Appendix A: Changes Made in Flame Angle Theory

Compared to the original publication of the flame angle theory by [16], the following changes were made: The turbulent macroscale is set to Λ = 0.5 h in order to account for symmetrically evolving flow structures at the burner exit. Furthermore, the global activation energy is defined as introduced in Appendix A. In order to compensate the effect on the turbulent burning velocity, the model constant C S is modified to 2.6. Apart from that, the flame generated turbulence correlation in Eq. 16 is here based on S l,0 instead of \(\overline {S}_{\text {l,s}}\) in order to stay closer to the original correlation proposed by [21] (cf. [16]). Therefore, the coefficients G 1G 3 had to be changed to obtain the same velocity fluctuations.
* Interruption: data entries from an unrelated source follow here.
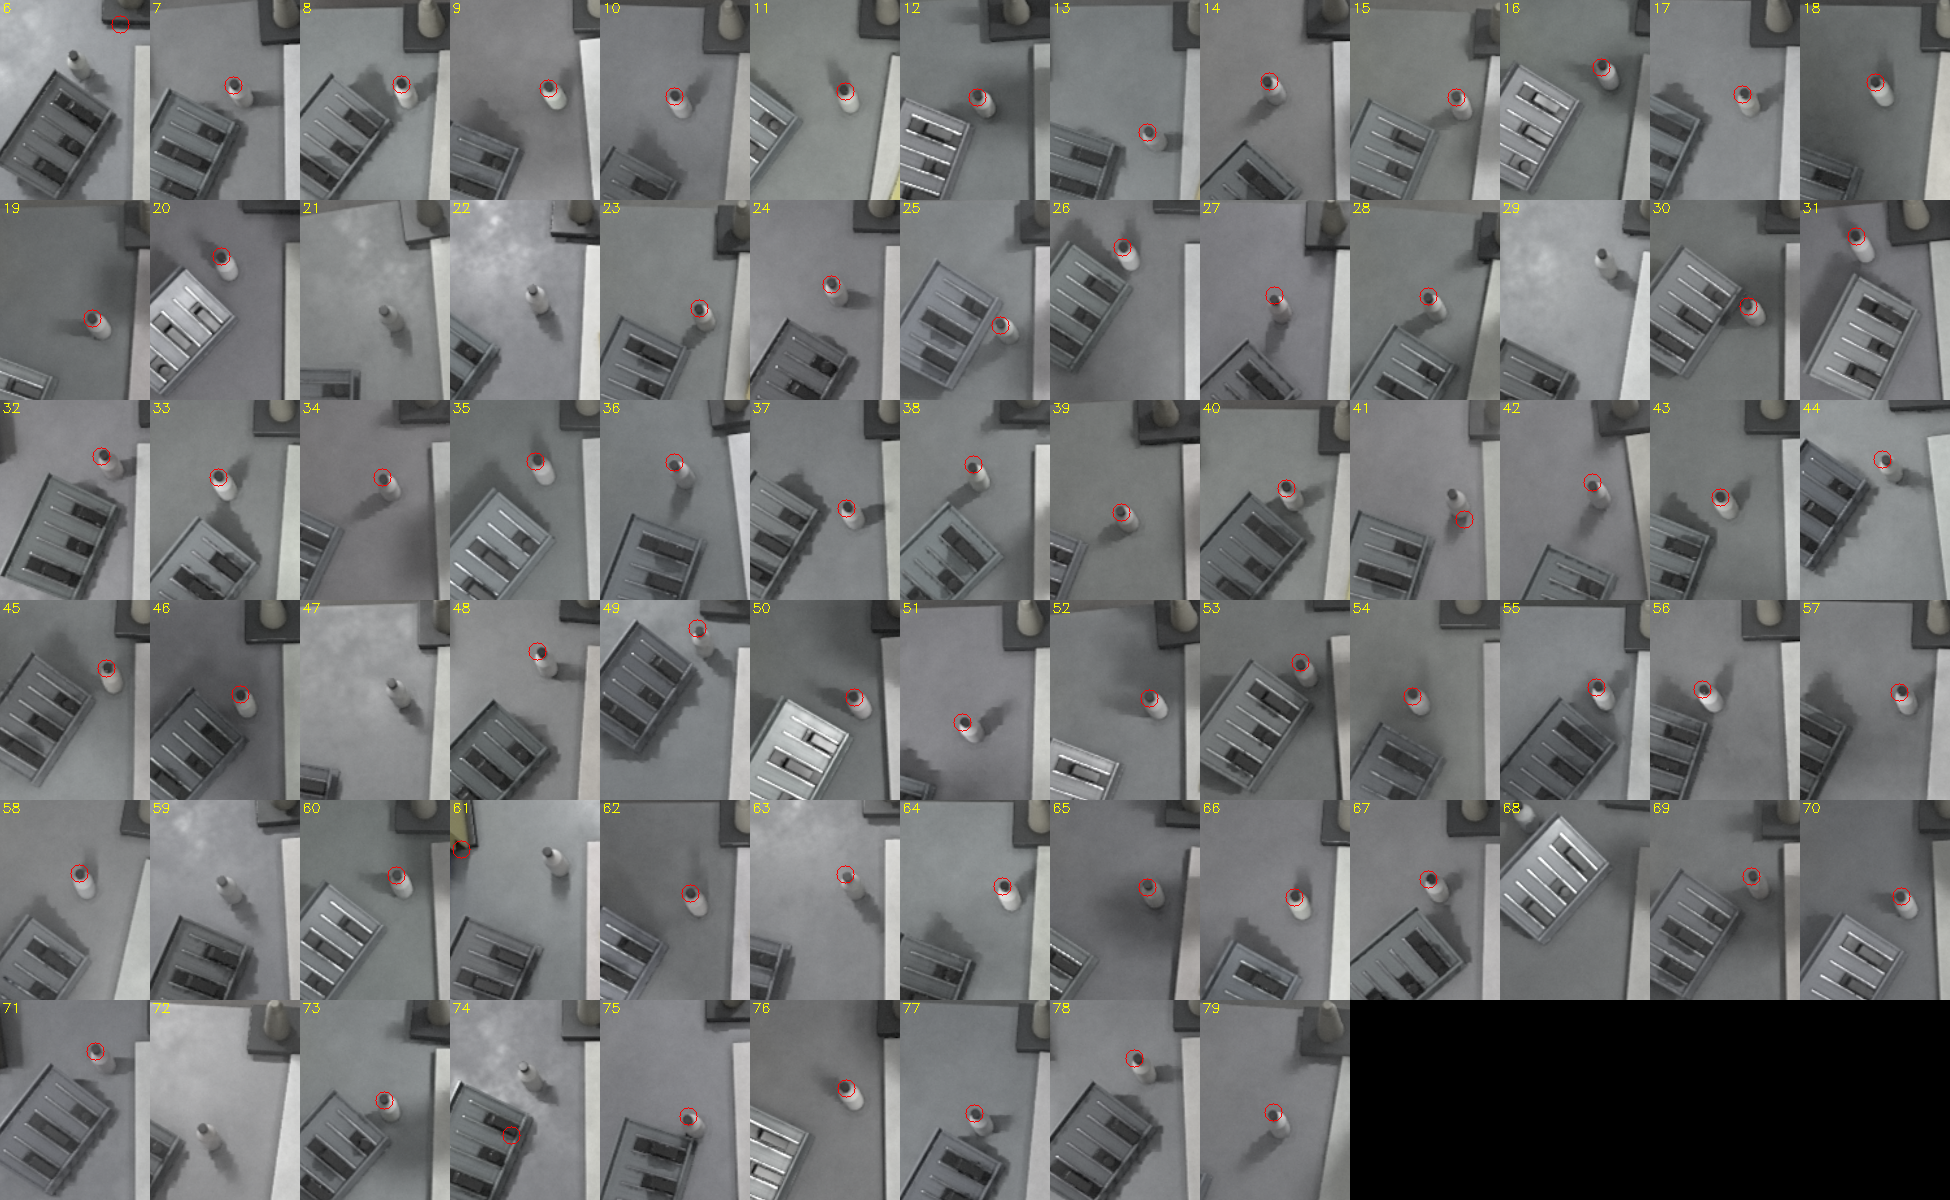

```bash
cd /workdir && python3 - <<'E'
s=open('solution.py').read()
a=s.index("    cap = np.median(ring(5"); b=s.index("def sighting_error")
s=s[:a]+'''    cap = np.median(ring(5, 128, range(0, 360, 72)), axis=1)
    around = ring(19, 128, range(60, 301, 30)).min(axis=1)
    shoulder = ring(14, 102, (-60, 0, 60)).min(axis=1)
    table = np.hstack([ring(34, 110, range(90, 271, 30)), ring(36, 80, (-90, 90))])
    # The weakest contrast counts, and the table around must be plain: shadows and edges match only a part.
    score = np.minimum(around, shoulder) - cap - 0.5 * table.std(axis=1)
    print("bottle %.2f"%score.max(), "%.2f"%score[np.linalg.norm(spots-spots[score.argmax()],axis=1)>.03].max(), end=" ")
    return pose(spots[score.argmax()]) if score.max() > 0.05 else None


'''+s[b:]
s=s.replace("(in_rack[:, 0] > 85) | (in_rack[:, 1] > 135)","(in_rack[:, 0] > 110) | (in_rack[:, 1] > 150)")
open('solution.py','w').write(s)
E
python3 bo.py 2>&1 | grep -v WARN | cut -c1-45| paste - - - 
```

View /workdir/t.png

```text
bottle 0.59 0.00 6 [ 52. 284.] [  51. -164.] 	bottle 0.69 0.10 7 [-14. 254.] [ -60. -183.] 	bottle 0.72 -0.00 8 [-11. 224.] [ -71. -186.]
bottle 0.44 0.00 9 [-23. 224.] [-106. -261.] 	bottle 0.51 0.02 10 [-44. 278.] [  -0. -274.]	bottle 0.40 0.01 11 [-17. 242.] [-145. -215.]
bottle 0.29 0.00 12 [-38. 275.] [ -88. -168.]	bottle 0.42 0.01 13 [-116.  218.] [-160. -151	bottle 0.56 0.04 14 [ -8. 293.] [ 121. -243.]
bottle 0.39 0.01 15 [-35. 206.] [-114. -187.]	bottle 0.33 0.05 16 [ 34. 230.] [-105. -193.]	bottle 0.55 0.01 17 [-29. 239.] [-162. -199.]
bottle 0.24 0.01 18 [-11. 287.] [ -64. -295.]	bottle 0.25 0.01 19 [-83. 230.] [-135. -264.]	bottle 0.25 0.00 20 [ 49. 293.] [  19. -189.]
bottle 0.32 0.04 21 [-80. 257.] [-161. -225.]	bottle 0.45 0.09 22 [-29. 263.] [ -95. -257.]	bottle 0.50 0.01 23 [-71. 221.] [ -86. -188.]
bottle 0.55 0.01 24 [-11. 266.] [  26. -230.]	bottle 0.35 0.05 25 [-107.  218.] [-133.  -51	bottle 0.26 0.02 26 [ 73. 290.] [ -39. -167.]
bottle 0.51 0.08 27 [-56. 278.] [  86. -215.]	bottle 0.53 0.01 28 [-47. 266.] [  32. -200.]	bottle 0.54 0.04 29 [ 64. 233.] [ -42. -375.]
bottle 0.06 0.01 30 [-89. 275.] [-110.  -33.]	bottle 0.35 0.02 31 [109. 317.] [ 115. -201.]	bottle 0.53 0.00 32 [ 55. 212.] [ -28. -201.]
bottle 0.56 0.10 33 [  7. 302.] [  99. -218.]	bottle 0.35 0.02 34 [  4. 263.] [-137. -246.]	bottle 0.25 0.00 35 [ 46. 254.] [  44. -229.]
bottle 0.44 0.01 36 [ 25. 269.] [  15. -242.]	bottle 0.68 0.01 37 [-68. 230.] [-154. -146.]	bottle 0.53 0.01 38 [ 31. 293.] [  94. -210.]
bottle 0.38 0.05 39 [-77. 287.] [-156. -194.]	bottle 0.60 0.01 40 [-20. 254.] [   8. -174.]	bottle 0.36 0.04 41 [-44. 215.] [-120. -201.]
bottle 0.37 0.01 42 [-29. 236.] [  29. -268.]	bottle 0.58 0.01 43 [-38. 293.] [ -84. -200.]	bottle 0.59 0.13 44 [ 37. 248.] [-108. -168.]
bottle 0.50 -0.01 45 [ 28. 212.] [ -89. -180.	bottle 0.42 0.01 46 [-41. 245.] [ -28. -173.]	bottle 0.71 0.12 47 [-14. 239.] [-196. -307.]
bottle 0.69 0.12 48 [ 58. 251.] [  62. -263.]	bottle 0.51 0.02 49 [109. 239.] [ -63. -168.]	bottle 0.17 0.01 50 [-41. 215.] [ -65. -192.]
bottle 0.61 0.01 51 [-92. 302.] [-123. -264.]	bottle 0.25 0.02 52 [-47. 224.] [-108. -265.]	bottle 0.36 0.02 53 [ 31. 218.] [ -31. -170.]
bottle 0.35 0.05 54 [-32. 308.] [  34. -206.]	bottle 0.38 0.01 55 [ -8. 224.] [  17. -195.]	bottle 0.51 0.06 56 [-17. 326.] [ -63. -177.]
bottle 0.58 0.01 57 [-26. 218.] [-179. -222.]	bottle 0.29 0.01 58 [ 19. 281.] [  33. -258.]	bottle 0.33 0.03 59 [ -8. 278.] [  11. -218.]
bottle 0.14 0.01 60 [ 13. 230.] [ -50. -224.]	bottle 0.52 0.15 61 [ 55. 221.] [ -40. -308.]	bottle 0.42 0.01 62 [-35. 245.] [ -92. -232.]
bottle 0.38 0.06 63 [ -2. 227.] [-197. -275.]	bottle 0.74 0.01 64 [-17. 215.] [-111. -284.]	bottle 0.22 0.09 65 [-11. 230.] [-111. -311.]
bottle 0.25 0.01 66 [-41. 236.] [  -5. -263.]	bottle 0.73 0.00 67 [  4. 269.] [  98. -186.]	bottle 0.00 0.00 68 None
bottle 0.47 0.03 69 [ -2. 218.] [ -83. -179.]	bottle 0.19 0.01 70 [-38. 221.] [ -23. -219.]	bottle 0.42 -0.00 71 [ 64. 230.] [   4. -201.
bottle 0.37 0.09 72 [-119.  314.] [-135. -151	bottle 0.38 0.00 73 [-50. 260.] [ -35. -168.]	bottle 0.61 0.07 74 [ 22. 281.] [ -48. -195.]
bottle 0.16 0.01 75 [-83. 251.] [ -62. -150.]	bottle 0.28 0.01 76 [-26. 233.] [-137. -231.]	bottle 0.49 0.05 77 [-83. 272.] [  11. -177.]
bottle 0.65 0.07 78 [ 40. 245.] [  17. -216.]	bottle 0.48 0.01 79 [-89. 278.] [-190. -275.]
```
1.1 A.1 Unstretched laminar burning velocity

In this work, the unstretched laminar burning velocity at preheated and high pressure conditions is calculated from one-dimensional free flames in Cantera 2.2 [19] with the reaction mechanism of [20] instead of using the power law approach from [16]. The resulting unstretched burning velocities at atmospheric pressure are presented in Fig. 15. The experimental values by [22] used at ambient temperature are shown as well. It should be noted that at ϕ = 0.35 the burning velocity at 473 K seems low compared to the 293 K case. A reason might be the fact that S l,0 is underestimated by the free flame calculations at low equivalence ratios. This has to be kept in mind regarding the model validation in Section 3.2.

Fig. 15
figure 15

Unstretched laminar burning velocities at atmospheric pressure used in flame angle theory

1.2 A.2 Global activation energy

In [16], the global activation energy was defined based on calculated data given by [23] for ambient temperature and pressure. According to [23], the global activation energy can be defined as

$$ E=-2 R \frac{\partial \ln(\rho_{\text{u}} S_{\text{l},0})}{\partial(1/T_{\text{b}})} \, . $$
(27)

For an assumed adiabatic system the product temperature T b can be set to the adiabatic flame temperature T ad. A variation of adiabatic flame temperature is achieved by varying the amount of nitrogen dilution \(X_{\text {N}_{2}}\) in the reactants from \(X_{\text {N}_{2}, 1}=X_{\text {N}_{2},\text {air}}-{\Delta } X_{\text {N}_{2}}\) to \(X_{\text {N}_{2}, 2}=X_{\text {N}_{2},\text {air}}+{\Delta } X_{\text {N}_{2}}\). It is assumed that the partial derivative in Eq. 27 can be replaced by

$$ E=-2 R \frac{\ln(\rho_{\text{u}}(X_{\text{N}_{2}, 1}) S_{\text{l},0}(X_{\text{N}_{2}, 1}))-\ln(\rho_{\text{u}}(X_{\text{N}_{2}, 2}) S_{\text{l},0}(X_{\text{N}_{2}, 2}))}{1/T_{\text{ad}}(X_{\text{N}_{2}, 1})-1/T_{\text{ad}}(X_{\text{N}_{2}, 2})} \, . $$
(28)

The required mixture parameters can be calculated with Cantera 2.2 ([19]) and the reaction mechanism of [20] for hydrogen-air mixtures.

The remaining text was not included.